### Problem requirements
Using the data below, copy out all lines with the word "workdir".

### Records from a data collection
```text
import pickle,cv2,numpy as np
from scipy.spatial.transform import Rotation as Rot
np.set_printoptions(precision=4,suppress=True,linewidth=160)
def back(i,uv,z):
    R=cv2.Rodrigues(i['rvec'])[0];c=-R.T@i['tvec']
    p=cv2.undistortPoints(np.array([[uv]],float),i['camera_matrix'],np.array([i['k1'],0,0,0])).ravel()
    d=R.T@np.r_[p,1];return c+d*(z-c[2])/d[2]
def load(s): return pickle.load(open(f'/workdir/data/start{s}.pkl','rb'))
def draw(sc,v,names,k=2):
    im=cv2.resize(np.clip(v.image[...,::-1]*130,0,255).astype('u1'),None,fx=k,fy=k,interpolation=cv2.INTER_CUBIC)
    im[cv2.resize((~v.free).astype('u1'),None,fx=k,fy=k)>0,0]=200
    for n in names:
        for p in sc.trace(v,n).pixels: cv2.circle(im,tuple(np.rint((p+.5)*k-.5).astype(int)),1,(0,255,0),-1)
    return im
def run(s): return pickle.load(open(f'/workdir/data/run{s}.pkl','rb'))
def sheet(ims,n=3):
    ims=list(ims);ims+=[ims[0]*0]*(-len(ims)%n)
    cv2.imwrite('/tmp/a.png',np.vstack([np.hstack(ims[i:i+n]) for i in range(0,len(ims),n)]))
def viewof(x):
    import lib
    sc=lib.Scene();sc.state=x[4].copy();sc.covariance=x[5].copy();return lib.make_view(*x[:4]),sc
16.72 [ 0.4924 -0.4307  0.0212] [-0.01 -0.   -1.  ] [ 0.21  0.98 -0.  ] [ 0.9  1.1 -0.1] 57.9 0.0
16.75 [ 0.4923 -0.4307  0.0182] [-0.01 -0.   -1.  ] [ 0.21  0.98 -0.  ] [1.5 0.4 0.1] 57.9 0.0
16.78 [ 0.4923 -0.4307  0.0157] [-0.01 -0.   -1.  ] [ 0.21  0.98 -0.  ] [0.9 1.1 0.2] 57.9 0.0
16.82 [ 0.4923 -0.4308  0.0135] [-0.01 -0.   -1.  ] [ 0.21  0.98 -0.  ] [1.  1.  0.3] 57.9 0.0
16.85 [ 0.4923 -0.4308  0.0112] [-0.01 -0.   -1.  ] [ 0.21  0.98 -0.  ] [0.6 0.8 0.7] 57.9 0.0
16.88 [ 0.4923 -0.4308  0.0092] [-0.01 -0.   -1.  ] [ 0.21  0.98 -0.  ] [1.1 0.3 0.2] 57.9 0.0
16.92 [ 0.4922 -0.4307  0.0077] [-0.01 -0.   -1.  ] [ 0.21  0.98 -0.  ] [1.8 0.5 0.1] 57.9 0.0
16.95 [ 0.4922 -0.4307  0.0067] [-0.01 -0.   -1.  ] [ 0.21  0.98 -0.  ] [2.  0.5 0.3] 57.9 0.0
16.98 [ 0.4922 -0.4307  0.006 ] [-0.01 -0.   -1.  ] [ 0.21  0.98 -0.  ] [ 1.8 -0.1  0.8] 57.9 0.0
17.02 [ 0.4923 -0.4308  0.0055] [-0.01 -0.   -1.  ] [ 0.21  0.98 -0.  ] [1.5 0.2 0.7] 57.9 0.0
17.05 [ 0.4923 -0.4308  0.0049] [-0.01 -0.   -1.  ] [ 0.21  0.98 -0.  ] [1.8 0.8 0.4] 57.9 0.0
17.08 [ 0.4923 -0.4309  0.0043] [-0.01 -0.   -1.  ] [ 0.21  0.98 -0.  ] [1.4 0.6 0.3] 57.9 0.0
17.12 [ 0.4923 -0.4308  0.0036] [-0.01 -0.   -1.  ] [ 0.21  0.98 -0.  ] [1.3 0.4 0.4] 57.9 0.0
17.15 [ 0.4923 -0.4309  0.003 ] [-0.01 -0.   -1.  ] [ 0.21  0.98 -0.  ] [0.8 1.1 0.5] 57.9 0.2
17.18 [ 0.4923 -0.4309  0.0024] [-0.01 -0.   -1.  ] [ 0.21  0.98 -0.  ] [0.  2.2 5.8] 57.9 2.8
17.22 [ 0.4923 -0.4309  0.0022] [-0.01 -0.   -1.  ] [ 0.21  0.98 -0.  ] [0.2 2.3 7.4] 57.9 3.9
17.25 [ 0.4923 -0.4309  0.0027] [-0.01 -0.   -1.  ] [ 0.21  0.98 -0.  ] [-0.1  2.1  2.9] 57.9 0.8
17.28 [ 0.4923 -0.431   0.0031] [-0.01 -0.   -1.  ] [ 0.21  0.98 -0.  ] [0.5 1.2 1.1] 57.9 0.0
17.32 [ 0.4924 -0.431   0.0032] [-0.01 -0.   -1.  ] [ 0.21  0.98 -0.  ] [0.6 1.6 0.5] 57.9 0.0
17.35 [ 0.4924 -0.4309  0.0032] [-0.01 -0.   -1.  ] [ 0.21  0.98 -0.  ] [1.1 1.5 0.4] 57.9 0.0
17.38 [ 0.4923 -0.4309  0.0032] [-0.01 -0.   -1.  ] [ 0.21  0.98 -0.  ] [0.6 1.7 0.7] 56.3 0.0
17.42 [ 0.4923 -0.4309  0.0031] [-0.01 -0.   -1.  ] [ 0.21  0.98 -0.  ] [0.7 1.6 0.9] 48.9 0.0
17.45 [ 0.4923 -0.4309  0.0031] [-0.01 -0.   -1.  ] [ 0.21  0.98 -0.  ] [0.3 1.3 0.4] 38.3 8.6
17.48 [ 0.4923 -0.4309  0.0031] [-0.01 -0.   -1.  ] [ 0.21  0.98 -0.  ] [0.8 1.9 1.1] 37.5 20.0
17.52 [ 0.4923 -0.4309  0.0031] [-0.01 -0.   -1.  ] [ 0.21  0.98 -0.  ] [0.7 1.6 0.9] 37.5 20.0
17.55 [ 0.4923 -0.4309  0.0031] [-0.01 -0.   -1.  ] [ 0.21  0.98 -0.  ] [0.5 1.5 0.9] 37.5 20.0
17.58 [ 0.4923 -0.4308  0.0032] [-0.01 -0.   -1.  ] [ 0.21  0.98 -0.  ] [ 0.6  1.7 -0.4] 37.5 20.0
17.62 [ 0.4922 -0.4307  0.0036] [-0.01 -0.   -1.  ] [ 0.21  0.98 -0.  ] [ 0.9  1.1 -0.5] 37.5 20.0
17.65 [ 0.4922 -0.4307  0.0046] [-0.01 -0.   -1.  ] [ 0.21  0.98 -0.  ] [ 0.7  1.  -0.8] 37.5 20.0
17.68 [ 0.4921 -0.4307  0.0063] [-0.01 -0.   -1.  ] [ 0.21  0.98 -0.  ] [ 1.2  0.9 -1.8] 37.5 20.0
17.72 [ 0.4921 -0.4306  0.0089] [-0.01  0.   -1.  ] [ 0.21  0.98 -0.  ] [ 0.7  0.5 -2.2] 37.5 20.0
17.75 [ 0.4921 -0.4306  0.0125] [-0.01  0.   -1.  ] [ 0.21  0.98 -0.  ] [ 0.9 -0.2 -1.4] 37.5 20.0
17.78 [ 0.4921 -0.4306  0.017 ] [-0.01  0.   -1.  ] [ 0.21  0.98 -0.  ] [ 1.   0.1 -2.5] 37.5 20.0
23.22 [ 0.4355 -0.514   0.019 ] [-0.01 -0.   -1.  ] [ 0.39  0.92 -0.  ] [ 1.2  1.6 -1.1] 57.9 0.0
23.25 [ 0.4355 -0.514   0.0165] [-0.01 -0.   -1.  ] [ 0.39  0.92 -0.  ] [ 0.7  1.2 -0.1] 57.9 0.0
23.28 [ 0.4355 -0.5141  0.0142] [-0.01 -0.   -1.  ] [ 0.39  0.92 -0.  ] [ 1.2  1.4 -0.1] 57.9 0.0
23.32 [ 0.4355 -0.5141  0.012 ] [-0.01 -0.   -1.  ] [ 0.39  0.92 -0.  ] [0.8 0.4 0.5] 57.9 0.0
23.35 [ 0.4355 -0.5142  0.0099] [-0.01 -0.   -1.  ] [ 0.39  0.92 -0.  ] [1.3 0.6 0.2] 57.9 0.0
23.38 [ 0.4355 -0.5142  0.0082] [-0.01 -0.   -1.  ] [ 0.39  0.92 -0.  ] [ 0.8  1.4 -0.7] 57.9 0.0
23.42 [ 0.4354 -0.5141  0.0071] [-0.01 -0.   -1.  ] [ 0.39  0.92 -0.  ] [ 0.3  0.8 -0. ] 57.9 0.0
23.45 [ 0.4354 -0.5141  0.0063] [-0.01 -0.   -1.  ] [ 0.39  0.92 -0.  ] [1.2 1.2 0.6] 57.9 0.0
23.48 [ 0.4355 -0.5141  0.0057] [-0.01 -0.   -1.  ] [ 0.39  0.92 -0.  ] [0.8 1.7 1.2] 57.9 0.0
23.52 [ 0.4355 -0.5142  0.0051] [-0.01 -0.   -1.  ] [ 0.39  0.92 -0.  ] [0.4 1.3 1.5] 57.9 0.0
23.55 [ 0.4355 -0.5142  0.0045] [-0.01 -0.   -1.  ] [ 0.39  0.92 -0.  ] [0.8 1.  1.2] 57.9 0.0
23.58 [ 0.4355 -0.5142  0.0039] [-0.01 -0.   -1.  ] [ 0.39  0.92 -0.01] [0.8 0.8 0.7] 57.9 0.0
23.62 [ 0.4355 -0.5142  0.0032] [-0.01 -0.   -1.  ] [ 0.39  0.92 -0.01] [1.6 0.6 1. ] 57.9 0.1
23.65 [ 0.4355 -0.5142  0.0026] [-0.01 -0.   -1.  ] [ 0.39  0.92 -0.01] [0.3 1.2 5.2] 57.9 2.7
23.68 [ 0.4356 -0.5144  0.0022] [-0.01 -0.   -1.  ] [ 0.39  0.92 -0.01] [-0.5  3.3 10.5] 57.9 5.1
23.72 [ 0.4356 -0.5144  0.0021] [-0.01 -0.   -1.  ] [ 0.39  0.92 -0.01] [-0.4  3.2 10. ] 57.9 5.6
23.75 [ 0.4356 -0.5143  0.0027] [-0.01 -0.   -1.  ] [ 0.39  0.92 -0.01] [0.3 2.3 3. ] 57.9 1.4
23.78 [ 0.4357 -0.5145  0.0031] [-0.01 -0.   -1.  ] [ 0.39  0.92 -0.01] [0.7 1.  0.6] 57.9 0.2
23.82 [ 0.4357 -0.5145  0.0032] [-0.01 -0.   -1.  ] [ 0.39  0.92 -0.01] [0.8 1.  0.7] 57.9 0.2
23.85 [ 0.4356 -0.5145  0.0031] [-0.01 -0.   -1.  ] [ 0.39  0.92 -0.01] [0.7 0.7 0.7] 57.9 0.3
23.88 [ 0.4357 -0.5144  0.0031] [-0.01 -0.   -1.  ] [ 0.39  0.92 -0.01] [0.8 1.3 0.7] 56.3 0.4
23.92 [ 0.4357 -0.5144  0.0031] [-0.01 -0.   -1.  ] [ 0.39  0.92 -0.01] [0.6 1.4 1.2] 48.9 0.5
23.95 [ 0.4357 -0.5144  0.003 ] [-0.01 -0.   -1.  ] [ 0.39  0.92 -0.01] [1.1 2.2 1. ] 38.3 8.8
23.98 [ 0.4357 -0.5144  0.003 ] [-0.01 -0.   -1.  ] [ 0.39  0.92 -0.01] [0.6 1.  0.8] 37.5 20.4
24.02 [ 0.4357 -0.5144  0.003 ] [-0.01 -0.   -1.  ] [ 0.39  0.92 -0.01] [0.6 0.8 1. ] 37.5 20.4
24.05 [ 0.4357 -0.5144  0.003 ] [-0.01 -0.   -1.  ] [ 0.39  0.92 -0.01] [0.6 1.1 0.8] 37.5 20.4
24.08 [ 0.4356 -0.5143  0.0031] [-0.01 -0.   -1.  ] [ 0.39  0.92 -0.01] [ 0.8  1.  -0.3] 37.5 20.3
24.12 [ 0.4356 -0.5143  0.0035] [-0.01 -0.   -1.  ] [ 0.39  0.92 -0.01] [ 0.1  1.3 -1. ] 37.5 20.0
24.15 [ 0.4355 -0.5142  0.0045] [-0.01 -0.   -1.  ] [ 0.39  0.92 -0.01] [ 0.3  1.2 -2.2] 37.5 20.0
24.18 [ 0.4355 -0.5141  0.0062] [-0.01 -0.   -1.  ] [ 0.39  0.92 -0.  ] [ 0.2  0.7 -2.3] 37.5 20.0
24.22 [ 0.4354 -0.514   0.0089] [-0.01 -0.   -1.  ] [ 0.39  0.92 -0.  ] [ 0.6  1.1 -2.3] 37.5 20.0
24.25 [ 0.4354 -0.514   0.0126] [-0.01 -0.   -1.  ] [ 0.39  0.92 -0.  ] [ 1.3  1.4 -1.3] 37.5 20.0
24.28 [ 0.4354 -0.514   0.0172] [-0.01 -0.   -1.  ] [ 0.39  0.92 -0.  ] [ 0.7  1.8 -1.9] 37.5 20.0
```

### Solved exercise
def load(s): return pickle.load(open(f'/workdir/data/start{s}.pkl','rb'))
def run(s): return pickle.load(open(f'/workdir/data/run{s}.pkl','rb'))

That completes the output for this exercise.